Ao mesmo tempo endurece o enfrentamento entre o governo popular de Chávez na Venezuela e o golpismo da pequena-burguesia de Caracas, saudosa do turismo de compras a Miami, com o auspício da ala petroleira da CIA.

Em seguida, a estupidez midiática se pôs a perguntar quem poderia ser o Lula argentino. A ascensão de Lula reflete o crescimento industrial de São Paulo, a emergência de um proletariado jovem e vigoroso que encontrou no metalúrgico Lula um líder cabal. A comparação possível é com os trabalhadores argentinos de 1945.

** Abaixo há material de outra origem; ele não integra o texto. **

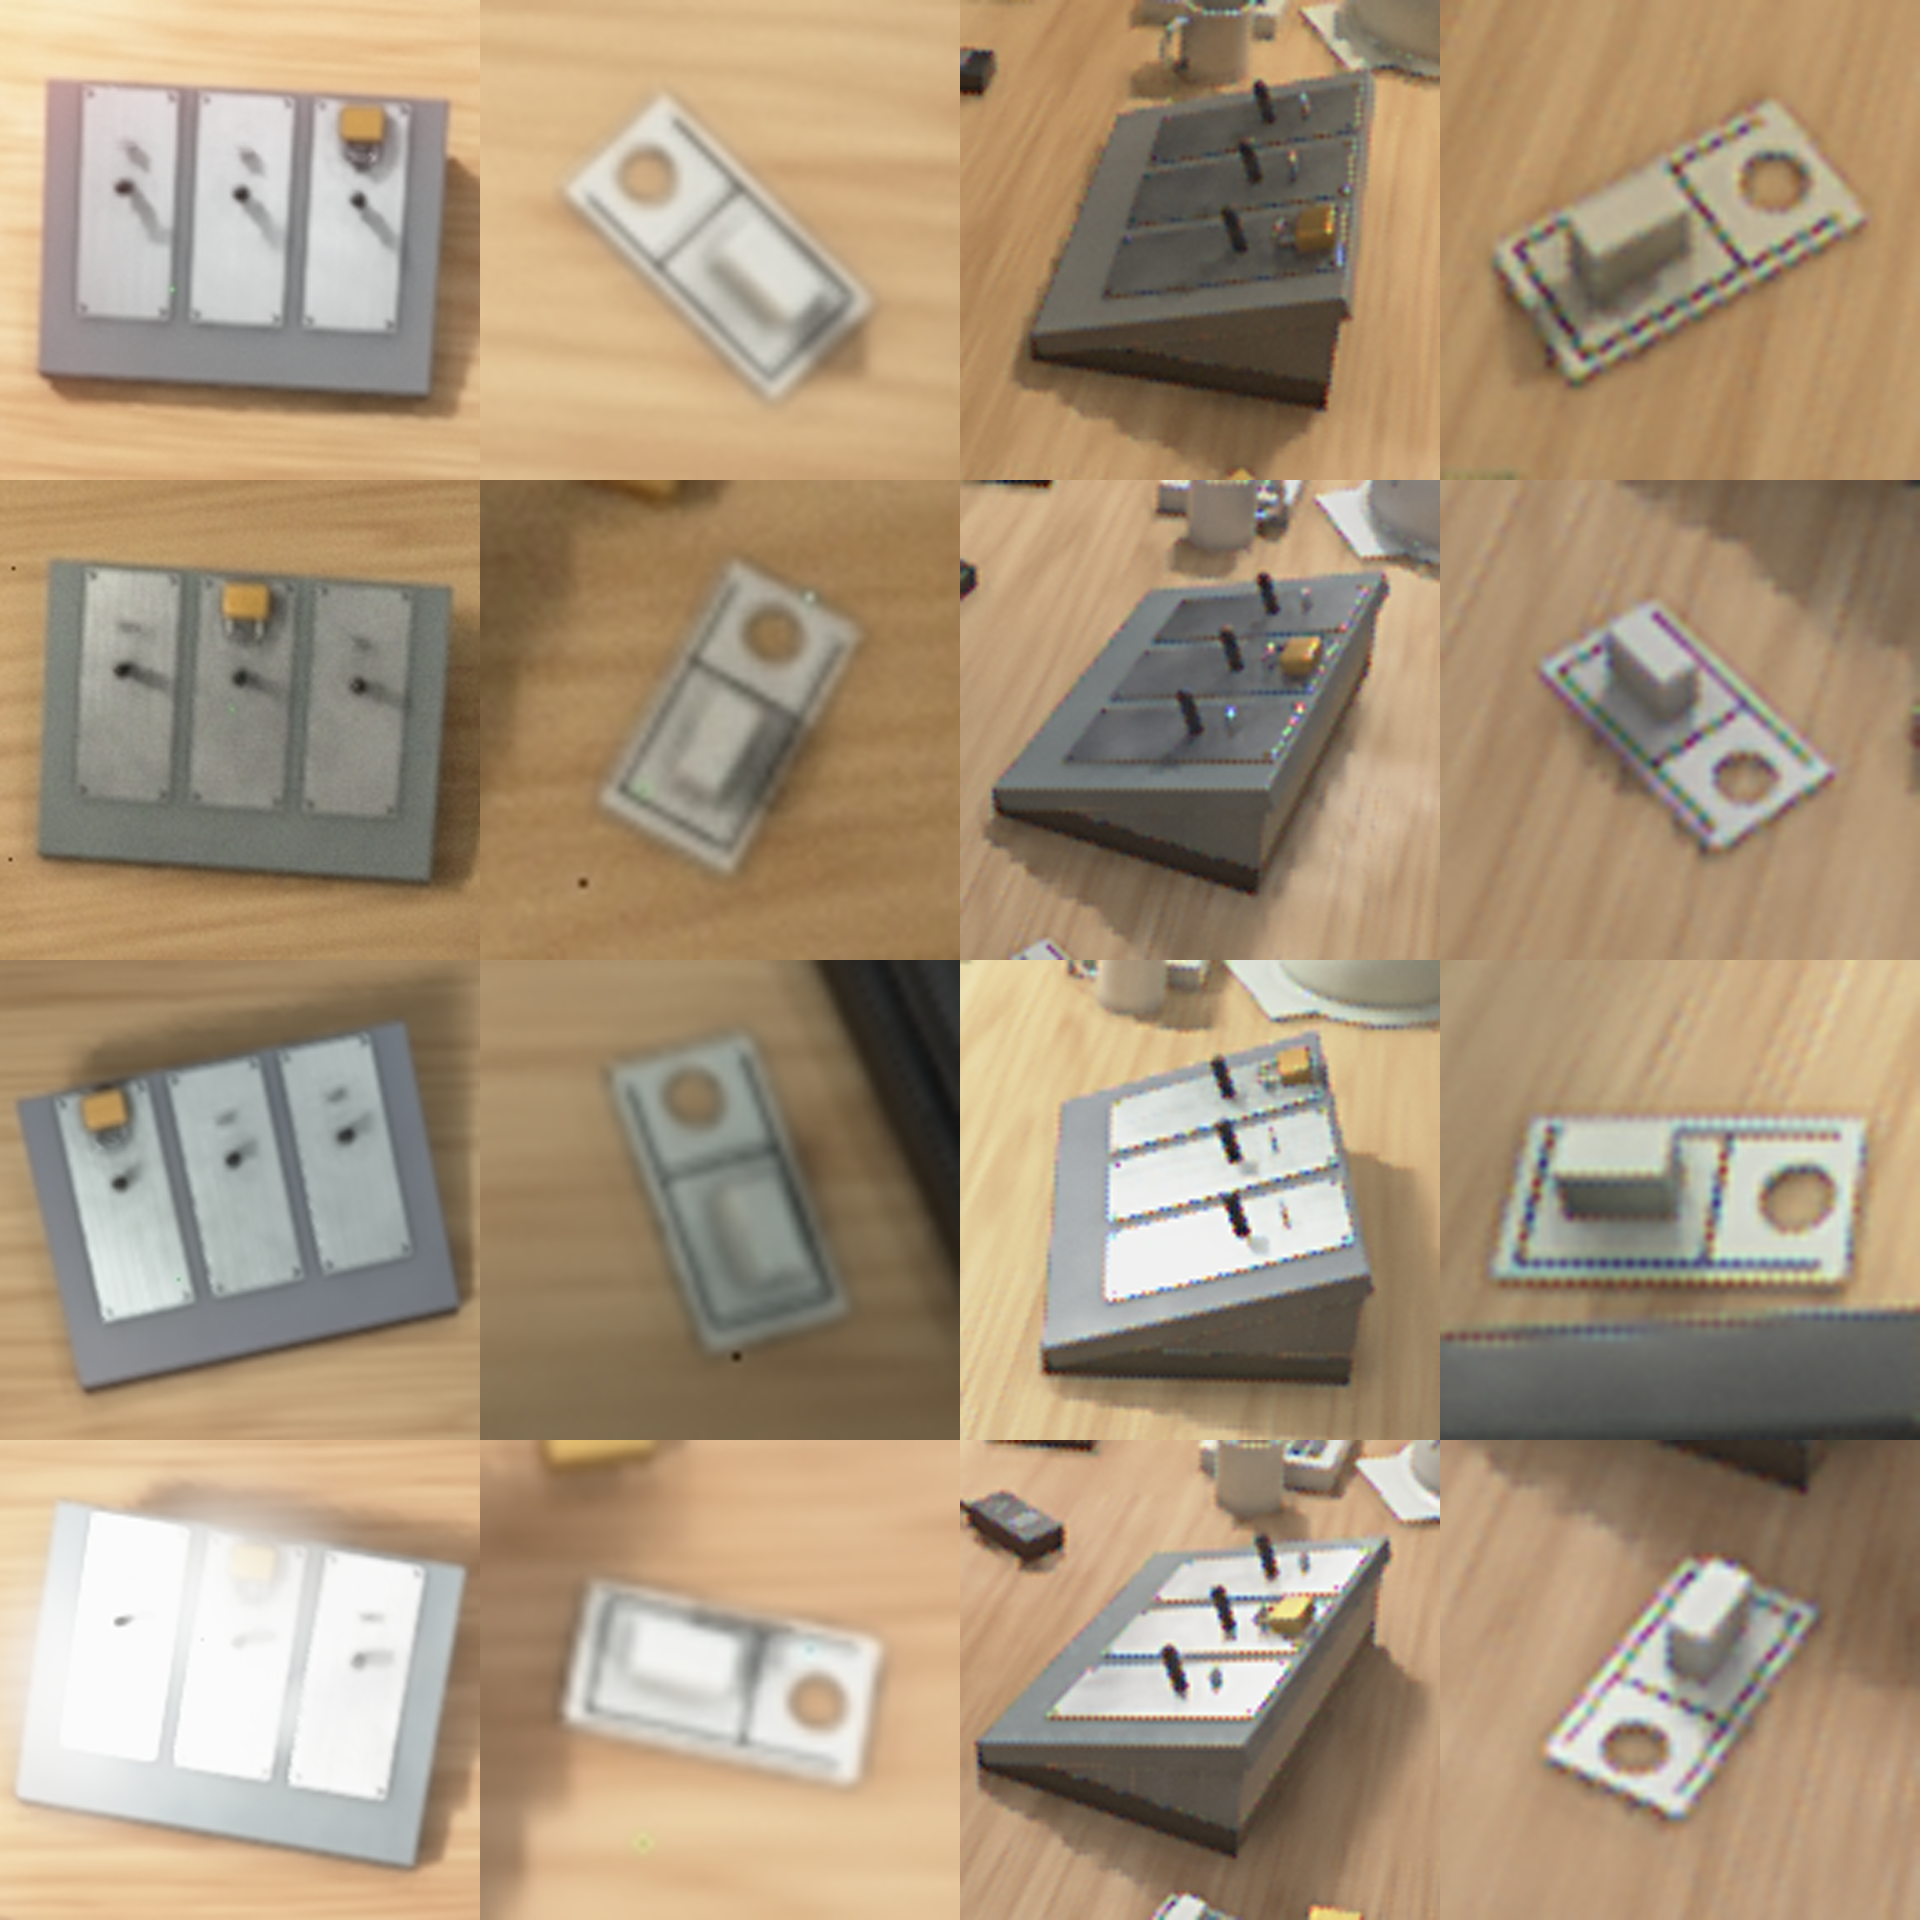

Hoje, em contraste, a catástrofe industrial perpetrada pela ditadura e seus sucessores civis (de Alfonsín a Duhalde, passando por Menem, Cavallo, De La Rúa) marca outras vias de convergência a uma aliança estratégica.

Da raiz proletária de Lula se erigiu o Partido dos Trabalhadores, cujo primeiro impulso trabalhista marcou sua força e seus limites temporais. Três eleições presidenciais e três derrotas balizaram esta marcha firme e obstinada. Alguma vez, ao analisar esta pré-história, soubemos criticar tendências “social-democratas” do PT, por exemplo, sua oposição ao programa nuclear, ao submarino atômico, etc., à sombra (suspeitávamos) de um certo pacifismo esquerdóide europeu-ocidental.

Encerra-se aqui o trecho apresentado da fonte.